By The Nightlife Blogger, PubClub.com
As I sit here at my laptop, I am wearing jeans, a mock turtleneck, sweatshirt and craving an Irish Coffee or coffee schnapps.
It’s cold, you see, and I don’t function well in cold weather. I’m a warm weather beach bum at heart. The only time I tolerate cold weather when I’m at a ski resort. That’s because I enjoy skiing, ski apres, post-apres Jacuzzi time and the nightlife. Otherwise, I’m bundled up, take half-hour hot showers and want to be drinking something to provide me with warmth.
Part of it has to do with the fact that during my senior year in high school in Knoxville, TN, the weather did not rise above freezing for an entire month.
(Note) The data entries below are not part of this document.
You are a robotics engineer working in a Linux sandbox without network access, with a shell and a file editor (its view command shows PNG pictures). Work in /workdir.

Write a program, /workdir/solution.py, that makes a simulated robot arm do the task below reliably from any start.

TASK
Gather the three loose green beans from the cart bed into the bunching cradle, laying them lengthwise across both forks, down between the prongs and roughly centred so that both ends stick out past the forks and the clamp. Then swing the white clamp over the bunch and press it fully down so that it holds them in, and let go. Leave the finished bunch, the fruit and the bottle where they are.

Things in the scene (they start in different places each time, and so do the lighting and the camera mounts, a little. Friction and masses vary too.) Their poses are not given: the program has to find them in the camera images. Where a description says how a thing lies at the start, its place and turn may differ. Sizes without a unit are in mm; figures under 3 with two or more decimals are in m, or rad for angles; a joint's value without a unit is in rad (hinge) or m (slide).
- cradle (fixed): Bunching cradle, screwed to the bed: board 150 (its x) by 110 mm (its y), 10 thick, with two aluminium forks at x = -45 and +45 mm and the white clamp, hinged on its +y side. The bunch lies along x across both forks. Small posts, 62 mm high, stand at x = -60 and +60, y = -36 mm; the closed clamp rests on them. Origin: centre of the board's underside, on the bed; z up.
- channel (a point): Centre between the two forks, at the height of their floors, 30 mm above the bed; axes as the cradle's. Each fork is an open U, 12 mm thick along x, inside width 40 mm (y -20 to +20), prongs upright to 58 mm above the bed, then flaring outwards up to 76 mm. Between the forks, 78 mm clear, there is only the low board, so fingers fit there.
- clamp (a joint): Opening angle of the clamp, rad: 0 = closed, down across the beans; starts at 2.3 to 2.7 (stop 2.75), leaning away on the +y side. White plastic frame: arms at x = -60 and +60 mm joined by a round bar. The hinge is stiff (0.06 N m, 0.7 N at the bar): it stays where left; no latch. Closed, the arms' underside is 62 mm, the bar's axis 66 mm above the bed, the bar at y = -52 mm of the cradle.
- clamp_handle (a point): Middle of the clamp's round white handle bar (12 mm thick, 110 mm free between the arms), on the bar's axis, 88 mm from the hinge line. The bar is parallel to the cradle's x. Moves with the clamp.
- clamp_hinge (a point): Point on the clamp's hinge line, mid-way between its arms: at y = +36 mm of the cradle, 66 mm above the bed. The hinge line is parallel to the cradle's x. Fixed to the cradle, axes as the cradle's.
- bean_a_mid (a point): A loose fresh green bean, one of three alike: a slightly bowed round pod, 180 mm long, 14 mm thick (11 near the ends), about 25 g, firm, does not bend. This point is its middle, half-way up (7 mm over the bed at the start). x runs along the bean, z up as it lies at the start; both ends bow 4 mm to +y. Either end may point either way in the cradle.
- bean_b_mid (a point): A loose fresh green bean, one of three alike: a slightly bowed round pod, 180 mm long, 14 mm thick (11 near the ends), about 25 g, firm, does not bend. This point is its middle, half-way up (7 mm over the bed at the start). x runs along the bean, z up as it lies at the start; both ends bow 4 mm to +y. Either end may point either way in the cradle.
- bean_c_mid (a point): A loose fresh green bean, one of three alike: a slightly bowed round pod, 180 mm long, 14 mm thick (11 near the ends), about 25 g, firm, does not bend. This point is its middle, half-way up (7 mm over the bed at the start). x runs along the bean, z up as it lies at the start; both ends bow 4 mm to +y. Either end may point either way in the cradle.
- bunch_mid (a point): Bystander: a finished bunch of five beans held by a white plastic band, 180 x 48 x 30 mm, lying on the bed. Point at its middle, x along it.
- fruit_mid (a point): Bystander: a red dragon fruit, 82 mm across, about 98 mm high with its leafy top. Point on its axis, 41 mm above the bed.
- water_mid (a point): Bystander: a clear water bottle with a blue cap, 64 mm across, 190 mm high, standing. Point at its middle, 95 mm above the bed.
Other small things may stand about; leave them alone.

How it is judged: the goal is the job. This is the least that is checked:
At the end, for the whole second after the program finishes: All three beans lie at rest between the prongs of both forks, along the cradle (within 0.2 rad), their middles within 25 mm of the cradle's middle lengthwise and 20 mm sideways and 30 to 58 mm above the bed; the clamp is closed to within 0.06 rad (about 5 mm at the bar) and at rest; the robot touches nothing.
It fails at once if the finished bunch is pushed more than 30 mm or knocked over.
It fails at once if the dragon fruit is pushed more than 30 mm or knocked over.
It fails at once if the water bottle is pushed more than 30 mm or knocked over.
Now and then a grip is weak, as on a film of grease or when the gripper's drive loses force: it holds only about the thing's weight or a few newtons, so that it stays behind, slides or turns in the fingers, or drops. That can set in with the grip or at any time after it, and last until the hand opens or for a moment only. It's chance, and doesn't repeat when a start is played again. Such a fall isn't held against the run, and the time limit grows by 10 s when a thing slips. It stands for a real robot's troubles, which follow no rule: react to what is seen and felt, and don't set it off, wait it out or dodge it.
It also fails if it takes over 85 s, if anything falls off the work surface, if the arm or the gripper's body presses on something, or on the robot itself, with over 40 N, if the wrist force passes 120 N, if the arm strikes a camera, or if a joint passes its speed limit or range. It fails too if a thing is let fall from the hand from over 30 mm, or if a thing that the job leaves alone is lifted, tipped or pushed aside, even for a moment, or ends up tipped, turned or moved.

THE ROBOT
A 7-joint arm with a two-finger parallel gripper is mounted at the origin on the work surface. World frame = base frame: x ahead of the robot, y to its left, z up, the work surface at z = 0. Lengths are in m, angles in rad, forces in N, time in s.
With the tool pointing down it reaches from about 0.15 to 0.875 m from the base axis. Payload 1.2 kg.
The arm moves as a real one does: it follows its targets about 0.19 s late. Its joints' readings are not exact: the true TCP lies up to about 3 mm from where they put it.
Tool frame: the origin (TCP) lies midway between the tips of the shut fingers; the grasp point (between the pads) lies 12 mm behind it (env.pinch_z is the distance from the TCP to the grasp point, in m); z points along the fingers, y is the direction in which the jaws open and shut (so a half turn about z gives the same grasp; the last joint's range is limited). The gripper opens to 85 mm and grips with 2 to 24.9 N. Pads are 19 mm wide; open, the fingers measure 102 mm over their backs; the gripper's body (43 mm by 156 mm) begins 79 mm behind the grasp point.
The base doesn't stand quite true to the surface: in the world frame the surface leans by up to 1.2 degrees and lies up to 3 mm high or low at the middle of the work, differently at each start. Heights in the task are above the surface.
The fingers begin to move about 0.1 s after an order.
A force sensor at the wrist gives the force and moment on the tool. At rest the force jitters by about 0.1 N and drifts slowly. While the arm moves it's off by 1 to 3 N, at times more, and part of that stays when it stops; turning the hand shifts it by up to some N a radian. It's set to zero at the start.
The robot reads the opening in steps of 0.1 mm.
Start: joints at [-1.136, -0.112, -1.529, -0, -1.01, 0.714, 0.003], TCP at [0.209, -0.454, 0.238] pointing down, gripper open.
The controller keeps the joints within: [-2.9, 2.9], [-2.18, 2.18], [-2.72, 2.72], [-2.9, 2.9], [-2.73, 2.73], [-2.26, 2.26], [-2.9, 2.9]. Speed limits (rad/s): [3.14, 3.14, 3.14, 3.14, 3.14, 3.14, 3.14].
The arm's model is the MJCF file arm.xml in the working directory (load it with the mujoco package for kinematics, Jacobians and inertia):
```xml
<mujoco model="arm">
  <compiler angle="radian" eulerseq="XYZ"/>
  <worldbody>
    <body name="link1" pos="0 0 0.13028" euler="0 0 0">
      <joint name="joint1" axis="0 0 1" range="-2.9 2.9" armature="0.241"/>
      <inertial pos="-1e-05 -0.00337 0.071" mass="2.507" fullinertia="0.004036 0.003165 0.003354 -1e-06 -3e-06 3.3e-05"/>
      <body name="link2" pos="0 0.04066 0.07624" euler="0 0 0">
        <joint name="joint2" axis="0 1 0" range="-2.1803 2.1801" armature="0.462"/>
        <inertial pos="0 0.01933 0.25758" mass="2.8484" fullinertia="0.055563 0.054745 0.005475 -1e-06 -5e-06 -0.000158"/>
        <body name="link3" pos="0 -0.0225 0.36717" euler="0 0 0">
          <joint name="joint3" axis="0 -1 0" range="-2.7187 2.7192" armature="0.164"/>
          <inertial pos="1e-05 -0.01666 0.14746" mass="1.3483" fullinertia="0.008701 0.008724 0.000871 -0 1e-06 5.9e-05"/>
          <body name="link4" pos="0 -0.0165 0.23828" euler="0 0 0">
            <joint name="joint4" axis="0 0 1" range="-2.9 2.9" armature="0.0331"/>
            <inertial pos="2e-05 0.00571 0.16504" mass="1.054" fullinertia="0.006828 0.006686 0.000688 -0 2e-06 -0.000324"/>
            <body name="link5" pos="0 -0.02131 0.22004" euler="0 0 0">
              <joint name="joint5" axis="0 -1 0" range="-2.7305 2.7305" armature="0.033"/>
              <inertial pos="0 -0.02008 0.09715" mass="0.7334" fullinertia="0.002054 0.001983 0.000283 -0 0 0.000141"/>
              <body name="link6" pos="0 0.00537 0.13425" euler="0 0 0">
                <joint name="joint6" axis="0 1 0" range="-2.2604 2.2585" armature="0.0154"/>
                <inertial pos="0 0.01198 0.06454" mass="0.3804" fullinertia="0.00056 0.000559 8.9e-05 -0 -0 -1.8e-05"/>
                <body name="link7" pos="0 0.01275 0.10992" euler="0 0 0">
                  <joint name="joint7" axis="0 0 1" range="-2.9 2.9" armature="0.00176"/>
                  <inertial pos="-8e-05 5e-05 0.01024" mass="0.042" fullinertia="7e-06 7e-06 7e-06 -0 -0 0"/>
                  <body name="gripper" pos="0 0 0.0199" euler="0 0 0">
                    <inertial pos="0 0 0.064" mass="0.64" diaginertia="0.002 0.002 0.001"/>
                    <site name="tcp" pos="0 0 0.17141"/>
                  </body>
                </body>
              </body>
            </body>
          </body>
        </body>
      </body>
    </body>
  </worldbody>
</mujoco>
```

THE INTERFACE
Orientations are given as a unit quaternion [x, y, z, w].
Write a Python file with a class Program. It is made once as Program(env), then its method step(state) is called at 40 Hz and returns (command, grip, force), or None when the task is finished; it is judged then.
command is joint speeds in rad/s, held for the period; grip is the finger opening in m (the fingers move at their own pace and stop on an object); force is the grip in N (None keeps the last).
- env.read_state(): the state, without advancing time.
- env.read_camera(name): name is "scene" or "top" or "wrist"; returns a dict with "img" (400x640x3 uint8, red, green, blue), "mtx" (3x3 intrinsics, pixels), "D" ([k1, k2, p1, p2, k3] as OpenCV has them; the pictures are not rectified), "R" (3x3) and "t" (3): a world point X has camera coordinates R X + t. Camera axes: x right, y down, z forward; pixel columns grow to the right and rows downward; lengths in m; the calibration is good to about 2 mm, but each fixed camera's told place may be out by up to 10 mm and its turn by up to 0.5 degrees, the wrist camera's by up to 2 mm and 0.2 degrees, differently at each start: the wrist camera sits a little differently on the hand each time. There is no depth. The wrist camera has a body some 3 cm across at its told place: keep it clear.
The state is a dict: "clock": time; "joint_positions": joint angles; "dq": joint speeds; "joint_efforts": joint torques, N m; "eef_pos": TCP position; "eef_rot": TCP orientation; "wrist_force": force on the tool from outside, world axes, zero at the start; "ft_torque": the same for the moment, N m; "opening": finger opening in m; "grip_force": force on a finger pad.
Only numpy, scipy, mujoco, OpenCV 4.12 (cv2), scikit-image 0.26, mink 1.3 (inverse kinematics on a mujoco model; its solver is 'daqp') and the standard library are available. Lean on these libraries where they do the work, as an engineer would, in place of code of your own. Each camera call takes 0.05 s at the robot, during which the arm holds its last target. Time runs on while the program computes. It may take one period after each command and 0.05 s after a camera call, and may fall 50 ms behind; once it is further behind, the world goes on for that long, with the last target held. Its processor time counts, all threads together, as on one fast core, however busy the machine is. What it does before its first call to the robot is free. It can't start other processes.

I used to have to go out in the morning with a hot cup of water to un-freeze the door handles of my car. But my displeasure for cold weather really took hold when I moved to Southern Califonia. It was here that I became xxx to cold weather (I feel the same way about hot weather; Southern Californians are most confortable when the temperature is between 72-78 degrees. Which is most days, by the way).
Living in Southern Calfiornai is also when I began to apprecate ski resorts. I, along with friends and my girlfriend at the time, would make weekend trips from Los Angeles to Big Bear. That was a blast, but then I discovered Mammoth Mountain.
That is when I was first introduced to the concept of ski apres, and at the time THE off-the-slopes bar was the Yodler. We would go up in big groups – President’s Day Weekend trips became an annual ritual – and party more than we skiied. Tho the skiing was spectacular; Mammoth has trails for all levels (I’m an intermediate), which made the ski apres and subsequent Jacuzzi-then-bars even better. That was almost a reward for a great day of skiing, or snowboarding for others.
I later experienced many of the same joys in Whistler – I covered the 2010 Vancouver Olympics and spent several pleasant days in Whistler, even drinking several beers with what turned out to be the Gold Medal-winning German bobsled team – has an absolute blast with friends in Mont Tremblant on the other side of Canada, and experienced skiing in the Swiss Alps at a cool little village called Saas-Fee.
The Swiss also introduced me to a post-ski drink called coffee schnapps, and it’s now my go-to drink at ski resorts. I also did a Forest Fondue, which is a uniquely Swiss experience and one I’ll always treasure.
But to be cold without the thrill of skiing, without being around a group of fun friends on the slopes or in the bars (or even the condo telling funny stories about each other), with just the cold and the wind to greet me well, it’s just not my thing.